Monday, February 15, 2016

CHEROKEE NATION - War on Hepatitis-C

"How the Cherokee Nation plans to reverse the ‘silent epidemic’ of Hepatitis C" by Stephen Fee and Mori Rothman, PBS NewsHour 2/12/2016

In Oklahoma, the Cherokee Nation has waged war against Hepatitis C.

With infection rates among Cherokee Indians nearly five times higher than other racial or ethnic groups in the U.S., the group has become the first community in the country and one of only a few in the world to set a goal of completely eliminating the virus from its population.

The virus, which is most commonly transmitted through the sharing of needles, can lead to liver damage, cancer and even death.

That’s why Cherokee Nation officials began working with the University of Oklahoma, the Oklahoma State Health department and federal health officials to launch an initiative to tackle Hep C by boosting screening efforts and using the latest pharmaceutical research.

Because the federal government is responsible for providing health care to all American Indians, more members of the Cherokee Nation and other native groups pass through tribal hospitals and outreach clinics.

Dr.

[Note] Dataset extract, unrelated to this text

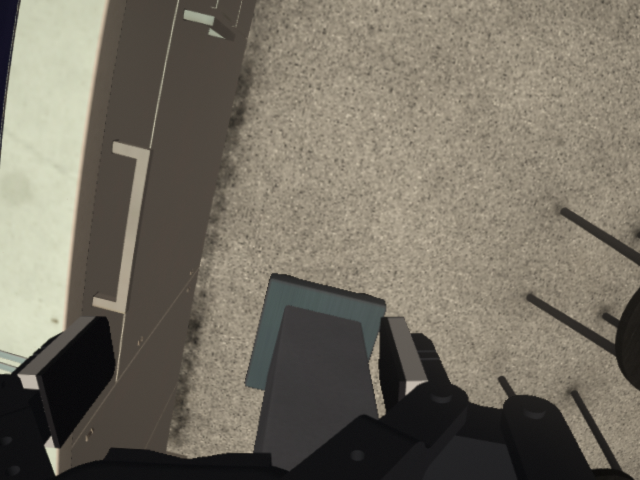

Jorge Mera, Director of Infectious Diseases for the Cherokee Nation, says that makes it easier to screen nearly everyone for hepatitis C, a cornerstone of the project.

“Most of our patients will come in through the system at some point,” Mera said.  “We will be able to screen them, and once we screen them and detect that they’re positive, engage them in care and hopefully treat them and cure them.”

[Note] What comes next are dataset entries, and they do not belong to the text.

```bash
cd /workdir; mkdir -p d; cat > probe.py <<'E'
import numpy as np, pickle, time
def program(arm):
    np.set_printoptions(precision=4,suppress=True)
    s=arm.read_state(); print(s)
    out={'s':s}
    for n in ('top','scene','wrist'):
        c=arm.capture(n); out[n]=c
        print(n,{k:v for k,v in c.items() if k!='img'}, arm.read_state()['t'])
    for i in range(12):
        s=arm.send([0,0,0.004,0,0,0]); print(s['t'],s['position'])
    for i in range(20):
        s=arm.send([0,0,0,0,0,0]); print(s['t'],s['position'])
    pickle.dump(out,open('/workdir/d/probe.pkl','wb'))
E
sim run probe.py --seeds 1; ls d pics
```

One distinction being made is testing of all patients over age 20, a departure from the former strategy of singling out patients who had a history of intravenous drug use.

“We’re not doing screening based on risk factors, first because we know it doesn’t work well,” Mera said.  “Many providers will not ask risk factors with patients.  They don’t have the time to do it or it is a sensitive issue.”

Mera said he hopes the partnership will lead to discoveries that will be useful nationwide.

“We won’t be able to extrapolate what we do or find to every medical scenario in the United States, but I think everybody will learn a little bit from some of the things we did.”